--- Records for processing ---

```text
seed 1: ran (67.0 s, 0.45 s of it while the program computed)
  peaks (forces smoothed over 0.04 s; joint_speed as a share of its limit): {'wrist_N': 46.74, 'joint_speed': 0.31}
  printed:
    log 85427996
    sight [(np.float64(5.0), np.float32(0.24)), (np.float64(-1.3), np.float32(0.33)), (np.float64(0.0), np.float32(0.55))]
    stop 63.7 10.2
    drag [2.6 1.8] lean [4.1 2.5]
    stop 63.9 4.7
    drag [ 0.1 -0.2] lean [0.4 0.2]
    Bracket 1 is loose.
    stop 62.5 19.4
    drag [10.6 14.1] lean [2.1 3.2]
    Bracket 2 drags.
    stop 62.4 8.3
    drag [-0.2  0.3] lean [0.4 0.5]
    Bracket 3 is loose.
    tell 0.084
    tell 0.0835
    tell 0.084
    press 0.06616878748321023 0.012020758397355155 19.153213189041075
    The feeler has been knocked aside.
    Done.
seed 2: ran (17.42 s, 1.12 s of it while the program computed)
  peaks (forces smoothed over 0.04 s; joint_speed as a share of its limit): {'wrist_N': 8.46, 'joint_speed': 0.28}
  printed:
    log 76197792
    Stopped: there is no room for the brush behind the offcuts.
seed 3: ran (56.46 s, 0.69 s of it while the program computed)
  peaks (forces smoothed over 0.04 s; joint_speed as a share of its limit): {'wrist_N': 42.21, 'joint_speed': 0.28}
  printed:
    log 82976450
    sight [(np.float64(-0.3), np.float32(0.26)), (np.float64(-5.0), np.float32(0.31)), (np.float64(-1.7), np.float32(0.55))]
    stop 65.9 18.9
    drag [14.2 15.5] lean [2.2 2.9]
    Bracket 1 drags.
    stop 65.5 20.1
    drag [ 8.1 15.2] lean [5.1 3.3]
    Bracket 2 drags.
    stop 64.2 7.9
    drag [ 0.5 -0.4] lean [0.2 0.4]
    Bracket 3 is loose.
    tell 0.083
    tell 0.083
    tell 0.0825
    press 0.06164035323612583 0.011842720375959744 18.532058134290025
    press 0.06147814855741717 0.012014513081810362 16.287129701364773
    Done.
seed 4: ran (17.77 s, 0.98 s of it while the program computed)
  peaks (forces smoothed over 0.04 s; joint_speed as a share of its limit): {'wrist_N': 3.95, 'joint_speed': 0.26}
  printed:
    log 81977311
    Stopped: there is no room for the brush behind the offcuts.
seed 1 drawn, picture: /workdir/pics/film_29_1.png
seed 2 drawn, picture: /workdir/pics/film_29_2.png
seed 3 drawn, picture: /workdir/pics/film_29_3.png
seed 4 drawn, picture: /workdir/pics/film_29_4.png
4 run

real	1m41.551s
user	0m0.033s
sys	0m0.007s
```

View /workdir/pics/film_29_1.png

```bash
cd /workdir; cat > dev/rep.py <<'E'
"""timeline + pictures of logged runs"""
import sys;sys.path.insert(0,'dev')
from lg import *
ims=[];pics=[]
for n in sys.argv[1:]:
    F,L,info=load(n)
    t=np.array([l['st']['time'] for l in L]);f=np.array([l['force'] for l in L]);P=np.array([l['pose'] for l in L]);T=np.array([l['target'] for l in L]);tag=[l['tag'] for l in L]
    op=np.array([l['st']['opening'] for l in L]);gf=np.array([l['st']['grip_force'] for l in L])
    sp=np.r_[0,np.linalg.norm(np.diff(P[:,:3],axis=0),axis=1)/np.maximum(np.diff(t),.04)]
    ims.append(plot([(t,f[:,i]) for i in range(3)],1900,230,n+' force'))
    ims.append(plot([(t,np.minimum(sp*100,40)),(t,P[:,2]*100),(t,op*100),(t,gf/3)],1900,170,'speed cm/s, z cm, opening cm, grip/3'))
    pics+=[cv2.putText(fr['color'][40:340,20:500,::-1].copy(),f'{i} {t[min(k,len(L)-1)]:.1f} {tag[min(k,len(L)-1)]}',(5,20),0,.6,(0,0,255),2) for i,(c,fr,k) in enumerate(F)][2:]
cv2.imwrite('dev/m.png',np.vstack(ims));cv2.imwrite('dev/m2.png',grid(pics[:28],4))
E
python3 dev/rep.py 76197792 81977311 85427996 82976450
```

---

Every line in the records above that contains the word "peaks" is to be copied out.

  peaks (forces smoothed over 0.04 s; joint_speed as a share of its limit): {'wrist_N': 46.74, 'joint_speed': 0.31}
  peaks (forces smoothed over 0.04 s; joint_speed as a share of its limit): {'wrist_N': 8.46, 'joint_speed': 0.28}
  peaks (forces smoothed over 0.04 s; joint_speed as a share of its limit): {'wrist_N': 42.21, 'joint_speed': 0.28}
  peaks (forces smoothed over 0.04 s; joint_speed as a share of its limit): {'wrist_N': 3.95, 'joint_speed': 0.26}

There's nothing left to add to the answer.